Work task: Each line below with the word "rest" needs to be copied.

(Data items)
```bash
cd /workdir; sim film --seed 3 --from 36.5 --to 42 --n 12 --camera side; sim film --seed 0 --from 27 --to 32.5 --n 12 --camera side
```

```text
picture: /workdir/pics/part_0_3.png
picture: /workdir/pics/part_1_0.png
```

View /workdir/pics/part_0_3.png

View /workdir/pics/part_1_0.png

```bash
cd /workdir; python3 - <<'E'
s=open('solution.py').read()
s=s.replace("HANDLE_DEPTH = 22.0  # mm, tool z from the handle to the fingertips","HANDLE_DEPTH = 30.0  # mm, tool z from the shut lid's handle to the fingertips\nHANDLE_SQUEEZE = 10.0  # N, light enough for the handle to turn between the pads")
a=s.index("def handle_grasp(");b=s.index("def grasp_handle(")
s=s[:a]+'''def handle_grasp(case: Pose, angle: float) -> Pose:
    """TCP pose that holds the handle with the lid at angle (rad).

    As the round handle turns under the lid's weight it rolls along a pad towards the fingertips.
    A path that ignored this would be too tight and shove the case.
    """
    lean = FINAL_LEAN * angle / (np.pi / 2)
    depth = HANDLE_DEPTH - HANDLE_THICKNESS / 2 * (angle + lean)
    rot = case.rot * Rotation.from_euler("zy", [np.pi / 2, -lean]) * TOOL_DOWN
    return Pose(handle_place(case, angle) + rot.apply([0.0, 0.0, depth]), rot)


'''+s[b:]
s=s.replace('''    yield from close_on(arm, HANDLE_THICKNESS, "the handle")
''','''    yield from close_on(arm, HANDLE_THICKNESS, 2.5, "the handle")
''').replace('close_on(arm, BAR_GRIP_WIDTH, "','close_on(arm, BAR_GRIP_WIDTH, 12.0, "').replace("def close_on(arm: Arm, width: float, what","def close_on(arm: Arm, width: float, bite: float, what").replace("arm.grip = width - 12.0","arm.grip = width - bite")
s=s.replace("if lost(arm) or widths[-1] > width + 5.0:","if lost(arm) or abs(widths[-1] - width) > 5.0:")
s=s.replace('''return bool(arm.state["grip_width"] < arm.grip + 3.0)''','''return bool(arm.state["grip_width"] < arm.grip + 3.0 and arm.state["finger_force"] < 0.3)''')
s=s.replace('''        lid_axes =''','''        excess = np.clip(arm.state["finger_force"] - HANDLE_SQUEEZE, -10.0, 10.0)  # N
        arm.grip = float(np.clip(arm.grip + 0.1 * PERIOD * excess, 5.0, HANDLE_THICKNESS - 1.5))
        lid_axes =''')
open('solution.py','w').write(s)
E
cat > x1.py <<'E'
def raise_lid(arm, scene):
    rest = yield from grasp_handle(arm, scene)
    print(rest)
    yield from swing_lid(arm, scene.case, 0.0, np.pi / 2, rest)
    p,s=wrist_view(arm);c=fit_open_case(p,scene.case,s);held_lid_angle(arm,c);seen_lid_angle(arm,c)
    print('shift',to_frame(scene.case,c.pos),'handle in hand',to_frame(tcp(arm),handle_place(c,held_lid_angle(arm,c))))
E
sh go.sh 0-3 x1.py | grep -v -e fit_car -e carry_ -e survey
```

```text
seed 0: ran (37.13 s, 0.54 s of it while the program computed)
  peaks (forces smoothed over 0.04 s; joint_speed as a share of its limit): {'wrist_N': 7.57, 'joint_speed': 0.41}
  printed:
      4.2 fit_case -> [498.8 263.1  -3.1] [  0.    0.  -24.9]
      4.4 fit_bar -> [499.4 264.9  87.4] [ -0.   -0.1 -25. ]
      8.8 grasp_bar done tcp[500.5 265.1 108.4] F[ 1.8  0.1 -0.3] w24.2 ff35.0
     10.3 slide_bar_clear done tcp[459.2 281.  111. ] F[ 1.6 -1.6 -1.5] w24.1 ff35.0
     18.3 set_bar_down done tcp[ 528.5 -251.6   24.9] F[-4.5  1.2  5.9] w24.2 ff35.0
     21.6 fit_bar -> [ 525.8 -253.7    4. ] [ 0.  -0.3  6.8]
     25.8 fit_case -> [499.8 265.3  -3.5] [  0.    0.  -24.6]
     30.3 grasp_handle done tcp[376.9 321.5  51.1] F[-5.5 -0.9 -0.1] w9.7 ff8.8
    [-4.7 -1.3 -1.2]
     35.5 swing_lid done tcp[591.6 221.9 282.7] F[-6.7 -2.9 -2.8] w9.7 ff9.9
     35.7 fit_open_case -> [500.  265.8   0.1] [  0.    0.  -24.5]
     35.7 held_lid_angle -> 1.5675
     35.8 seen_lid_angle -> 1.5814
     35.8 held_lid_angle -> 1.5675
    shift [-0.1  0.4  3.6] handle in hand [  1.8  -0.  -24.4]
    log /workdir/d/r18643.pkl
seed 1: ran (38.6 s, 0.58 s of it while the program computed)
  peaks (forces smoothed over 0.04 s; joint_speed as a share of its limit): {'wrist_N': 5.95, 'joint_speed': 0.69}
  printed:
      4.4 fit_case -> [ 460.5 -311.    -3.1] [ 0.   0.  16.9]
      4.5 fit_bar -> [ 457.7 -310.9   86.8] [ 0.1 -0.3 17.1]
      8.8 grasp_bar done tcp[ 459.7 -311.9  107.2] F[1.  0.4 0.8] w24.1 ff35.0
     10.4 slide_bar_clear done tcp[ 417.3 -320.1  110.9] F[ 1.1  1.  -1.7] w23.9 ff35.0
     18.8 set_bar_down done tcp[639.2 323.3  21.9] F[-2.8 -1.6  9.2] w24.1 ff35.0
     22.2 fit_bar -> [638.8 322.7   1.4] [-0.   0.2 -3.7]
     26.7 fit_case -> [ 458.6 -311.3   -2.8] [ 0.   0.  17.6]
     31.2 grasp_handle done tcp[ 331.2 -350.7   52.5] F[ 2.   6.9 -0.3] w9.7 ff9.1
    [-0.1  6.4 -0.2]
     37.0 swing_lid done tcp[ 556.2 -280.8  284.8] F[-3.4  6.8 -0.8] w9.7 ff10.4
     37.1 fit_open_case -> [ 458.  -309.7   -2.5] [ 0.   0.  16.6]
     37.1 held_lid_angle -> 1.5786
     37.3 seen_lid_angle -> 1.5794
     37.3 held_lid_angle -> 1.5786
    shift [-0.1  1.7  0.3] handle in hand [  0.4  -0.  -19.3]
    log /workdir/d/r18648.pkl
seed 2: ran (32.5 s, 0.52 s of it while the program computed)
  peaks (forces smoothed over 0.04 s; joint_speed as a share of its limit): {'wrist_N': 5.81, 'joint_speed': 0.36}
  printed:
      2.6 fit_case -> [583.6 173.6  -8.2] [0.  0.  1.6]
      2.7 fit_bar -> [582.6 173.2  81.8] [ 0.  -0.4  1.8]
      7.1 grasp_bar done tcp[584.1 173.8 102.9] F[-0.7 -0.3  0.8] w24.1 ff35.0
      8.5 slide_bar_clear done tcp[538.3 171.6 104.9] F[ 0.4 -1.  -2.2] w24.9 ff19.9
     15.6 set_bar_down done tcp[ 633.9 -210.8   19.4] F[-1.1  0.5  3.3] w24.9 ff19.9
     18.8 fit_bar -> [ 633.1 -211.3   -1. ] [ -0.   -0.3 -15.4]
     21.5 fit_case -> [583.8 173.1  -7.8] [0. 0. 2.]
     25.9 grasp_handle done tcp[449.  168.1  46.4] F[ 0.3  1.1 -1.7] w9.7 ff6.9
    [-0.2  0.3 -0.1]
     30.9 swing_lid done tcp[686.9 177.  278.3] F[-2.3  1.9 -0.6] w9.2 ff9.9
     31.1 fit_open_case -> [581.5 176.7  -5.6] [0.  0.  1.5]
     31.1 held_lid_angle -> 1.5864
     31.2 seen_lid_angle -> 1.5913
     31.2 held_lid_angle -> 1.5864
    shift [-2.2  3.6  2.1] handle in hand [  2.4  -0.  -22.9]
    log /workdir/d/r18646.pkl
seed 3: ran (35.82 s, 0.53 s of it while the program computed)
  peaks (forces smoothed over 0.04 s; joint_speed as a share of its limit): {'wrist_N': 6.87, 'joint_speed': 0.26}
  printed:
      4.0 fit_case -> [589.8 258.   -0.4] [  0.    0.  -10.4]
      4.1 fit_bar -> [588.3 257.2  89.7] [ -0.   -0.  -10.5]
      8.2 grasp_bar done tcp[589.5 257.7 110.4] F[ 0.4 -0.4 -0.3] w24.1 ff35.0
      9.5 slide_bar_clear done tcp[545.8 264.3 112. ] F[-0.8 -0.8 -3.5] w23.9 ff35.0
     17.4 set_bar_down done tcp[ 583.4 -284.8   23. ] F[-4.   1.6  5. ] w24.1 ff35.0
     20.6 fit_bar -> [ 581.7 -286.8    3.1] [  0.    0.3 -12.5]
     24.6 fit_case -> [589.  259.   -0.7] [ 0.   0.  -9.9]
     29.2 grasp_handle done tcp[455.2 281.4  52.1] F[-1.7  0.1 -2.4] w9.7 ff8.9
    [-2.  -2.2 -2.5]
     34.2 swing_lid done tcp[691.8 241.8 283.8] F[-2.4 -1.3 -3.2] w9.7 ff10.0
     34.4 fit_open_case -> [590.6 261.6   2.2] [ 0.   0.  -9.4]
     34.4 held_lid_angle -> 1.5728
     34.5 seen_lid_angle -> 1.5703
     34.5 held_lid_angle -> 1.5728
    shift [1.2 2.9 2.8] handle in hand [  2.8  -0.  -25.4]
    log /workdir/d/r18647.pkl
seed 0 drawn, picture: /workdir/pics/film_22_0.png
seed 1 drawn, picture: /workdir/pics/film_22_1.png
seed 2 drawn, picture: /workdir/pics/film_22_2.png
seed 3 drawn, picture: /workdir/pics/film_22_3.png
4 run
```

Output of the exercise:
    rest = yield from grasp_handle(arm, scene)
    print(rest)
    yield from swing_lid(arm, scene.case, 0.0, np.pi / 2, rest)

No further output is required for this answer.